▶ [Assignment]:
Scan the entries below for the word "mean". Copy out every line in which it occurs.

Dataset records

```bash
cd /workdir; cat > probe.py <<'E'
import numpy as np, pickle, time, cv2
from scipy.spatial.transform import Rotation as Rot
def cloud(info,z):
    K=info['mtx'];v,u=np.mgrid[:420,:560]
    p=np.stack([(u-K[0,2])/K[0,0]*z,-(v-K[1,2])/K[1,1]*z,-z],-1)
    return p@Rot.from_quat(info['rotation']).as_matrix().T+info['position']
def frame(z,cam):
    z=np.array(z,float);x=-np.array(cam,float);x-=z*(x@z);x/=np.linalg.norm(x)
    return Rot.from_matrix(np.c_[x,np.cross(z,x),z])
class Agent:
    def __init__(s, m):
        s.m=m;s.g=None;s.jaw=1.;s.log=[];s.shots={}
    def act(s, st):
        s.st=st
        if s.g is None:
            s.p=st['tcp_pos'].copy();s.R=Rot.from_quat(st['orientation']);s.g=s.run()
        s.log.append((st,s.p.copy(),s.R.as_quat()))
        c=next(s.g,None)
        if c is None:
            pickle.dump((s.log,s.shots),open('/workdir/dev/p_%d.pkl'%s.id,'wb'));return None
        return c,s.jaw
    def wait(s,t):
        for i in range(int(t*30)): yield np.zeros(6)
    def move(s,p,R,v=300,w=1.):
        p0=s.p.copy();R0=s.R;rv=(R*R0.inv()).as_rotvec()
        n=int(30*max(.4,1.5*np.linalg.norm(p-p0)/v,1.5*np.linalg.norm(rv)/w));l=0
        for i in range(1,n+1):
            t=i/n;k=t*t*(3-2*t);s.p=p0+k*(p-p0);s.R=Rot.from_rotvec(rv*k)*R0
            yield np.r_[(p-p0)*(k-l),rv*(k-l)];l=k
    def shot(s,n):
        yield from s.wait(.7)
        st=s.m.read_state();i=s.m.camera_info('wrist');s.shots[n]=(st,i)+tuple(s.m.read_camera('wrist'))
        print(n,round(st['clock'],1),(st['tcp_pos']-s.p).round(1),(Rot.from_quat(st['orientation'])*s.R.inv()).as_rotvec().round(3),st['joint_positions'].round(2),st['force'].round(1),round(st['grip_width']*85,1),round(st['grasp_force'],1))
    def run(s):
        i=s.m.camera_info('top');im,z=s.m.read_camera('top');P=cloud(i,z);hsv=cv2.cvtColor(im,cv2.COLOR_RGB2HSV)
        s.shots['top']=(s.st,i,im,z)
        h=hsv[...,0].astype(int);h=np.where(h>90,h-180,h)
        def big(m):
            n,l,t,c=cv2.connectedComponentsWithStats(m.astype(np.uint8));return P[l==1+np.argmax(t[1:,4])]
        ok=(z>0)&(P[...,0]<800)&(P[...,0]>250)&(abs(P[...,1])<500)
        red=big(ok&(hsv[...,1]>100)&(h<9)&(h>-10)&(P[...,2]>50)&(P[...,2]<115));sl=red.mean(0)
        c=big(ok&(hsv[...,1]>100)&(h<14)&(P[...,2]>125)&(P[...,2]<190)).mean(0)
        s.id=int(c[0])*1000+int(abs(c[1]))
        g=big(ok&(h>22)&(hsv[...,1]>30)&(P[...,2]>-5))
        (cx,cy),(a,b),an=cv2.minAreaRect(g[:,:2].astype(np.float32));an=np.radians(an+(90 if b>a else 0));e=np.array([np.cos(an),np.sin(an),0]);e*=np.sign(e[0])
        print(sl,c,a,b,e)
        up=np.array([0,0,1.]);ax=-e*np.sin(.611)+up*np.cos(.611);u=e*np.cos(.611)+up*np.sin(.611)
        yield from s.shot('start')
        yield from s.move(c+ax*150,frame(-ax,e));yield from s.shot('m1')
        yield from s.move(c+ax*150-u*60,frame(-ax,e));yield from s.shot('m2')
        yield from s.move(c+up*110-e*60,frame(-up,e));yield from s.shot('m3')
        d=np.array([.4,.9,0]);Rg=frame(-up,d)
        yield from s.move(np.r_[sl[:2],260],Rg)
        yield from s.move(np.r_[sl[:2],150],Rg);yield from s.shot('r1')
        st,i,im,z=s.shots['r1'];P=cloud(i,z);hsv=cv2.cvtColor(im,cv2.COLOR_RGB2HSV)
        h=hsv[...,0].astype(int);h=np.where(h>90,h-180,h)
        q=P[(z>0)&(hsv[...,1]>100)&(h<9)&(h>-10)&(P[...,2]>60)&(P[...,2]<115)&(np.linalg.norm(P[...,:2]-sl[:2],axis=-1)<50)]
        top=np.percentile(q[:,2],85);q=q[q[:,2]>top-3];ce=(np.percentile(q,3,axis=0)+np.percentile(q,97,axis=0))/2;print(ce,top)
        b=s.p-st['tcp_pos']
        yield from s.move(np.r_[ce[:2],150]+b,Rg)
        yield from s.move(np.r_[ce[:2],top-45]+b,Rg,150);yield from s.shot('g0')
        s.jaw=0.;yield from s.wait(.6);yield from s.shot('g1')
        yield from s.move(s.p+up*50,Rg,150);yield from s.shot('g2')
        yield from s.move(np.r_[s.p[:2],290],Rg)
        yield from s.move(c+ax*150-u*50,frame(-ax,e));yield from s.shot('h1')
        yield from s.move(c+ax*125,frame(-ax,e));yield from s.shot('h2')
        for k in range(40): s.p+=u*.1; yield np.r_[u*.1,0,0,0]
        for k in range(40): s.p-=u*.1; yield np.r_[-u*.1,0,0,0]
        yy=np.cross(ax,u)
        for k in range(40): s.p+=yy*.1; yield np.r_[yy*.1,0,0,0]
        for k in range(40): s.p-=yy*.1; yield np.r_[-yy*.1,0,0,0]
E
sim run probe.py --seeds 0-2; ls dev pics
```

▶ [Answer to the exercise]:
        red=big(ok&(hsv[...,1]>100)&(h<9)&(h>-10)&(P[...,2]>50)&(P[...,2]<115));sl=red.mean(0)
        c=big(ok&(hsv[...,1]>100)&(h<14)&(P[...,2]>125)&(P[...,2]<190)).mean(0)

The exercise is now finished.